Sanctions as an Anti-Corruption Tool: South Sudanese Corrupt PEPs Slapped with OFAC Designations
September 18, 2017

On September 6, 2017, pursuant to Executive Order (E.O.) 13664, OFAC added three South Sudanese officials, Malek Reuben Riak Rengu, Michael Makuei Lueth, and Paul Malong Awan, in addition to three companies owned or controlled by Riak Rengu, to the Specially Designated Nationals (SDN) List for their roles in the continued undermining of the peace, security, and stability of the country. As a result of these actions, all of the aforementioned individuals’ and entities’ assets within U.S. jurisdiction are blocked, and U.S. persons are generally prohibited from engaging in transactions with them.

On the same day, the Financial Crimes Enforcement Network (FinCEN) issued an advisory, alerting U.S. financial institutions to their potential exposure to anti-money laundering risks caused by certain South Sudanese senior political figures attempting to use the U.S. financial system to move or hide proceeds of crime or corruption. FinCEN’s Advisory reminds financial institutions of their due diligence and suspicious activity report (SAR) filing obligations related to senior foreign political figures, also called Politically Exposed Persons (PEPs).

It is not the first time that foreign officials, suspected of corruption have been slapped with sanctions. Other examples include sanctions against Venezuelan officials (E.O. 13692 of 2015 and 13808 of August 24, 2017);Syria: E.O. 13460 of 2008), Zimbabwe (2008, E.O. 13469); and Myanmar (several E.O.’s from 1997 to 2016). For more on this, see our article on How U.S. Sanctions Combat Foreign Corruption.

Latest UN Sanctions Against North Korea Impose Restrictions on Textiles, Oil.

On September 11, 2017, the United Nations Security Council unanimously adopted a U.S.-drafted resolution to impose new sanctions on North Korea, a move that comes just one week after Pyongyang carried out its sixth and largest nuclear test.

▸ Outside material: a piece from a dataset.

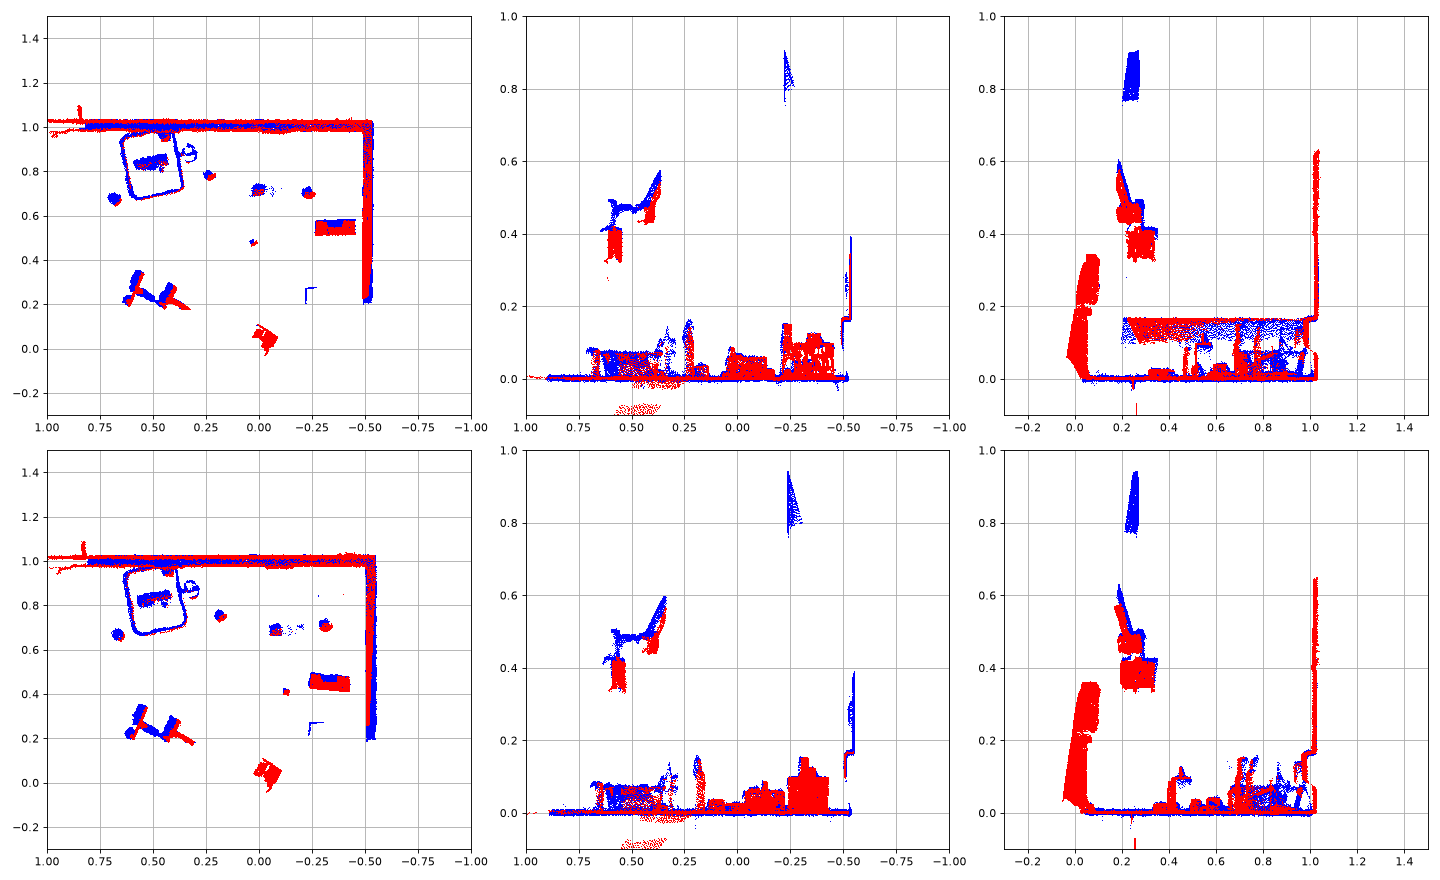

The latest sanctions seek to further cripple the North Korean economy by banning the export of textiles and also capping imports of oil and refined products.

The many rounds of sanctions against North Korea may already be bearing fruit. According to Reuters, the country’s economy is already showing signs it is feeling the squeeze from the ongoing clampdown on trade, including a curb on fuel sales by China.

Russian Sanctions will be “Phased Out”, says Germany

According to German Foreign Minister Sigmar Gabriel, European sanctions imposed on Russia over its role in the Ukraine crisis will be phased out gradually, but only if Russia fully maintains its current ceasefire agreement. “Only if there is 100 percent peace, then we’ll lift 100 percent of the sanctions,” Gabriel said during a panel discussion organized by German business daily Handelsblatt in Berlin last week.

Gabriel is a senior member of Germany’s Social Democrats (SPD), partners in Chancellor Angela Merkel’s ruling coalition. Merkel, on the other hand, has insisted that European sanctions against Russia will only be lifted if the Minsk peace deal is fully implemented – not only the ceasefire agreement which is one part of the broader Minsk peace plan.

As it stands, the expectation of complete peace between Russia and Ukraine is still considered optimistic.

UK Requires Frozen Assets To Be Reported to OFSI by October

Every year,the U.K. carries out a review to update their records to reflect any changes to frozen assets during the reporting period. As part of this review, the Treasury requires all persons that hold or control funds or economic resources belonging to, owned, held, or controlled by a designated person, to provide a report with the details of these assets.

The deadline to report them to the Treasury’s recently appointed sanctions watchdog – the Office of Financial Sanctions Implementation (OFSI), is October 13th2017.

Not doing will be considered a criminal offence, which may result in a criminal prosecution or a monetary penalty.

For the official OFSI Notice, click here.

Metallurgical Company Executive Sentenced to 57 Months in Prison for Illegal Export of Specialty Metals to Iran via Turkey

On September 7, 2017, Erdal Kuyumcu, CEO of metallurgical company, Global Metallurgy LLC, was sentenced in Brooklyn federal court to nearly five years in prison for illegally exporting specialty metals to Iran in violation of the International Emergency Economic Powers Act (IEEPA). Mr. Kuyumcu was sentenced for attempting to export metallic powders to Iran, through Turkey, without obtaining the required licenses from OFAC.

According to court documents, Kuyumcu, a naturalized U.S. citizen from Turkey, conspired to export more than 1,000 pounds of metallic powder primarily composed of cobalt and nickel from the U.S. to Iran. Such metallic powder has potential military and nuclear applications and is regulated by the U.S. Department of Commerce to combat nuclear proliferation and terrorism.

To hide the true destination of the goods from the supplier, Kuyumcu first shipped the metallic powder to Turkey and then to Iran and took pains to use coded language when discussing shipment of the powder, such as referring to Iran as the “neighbor.”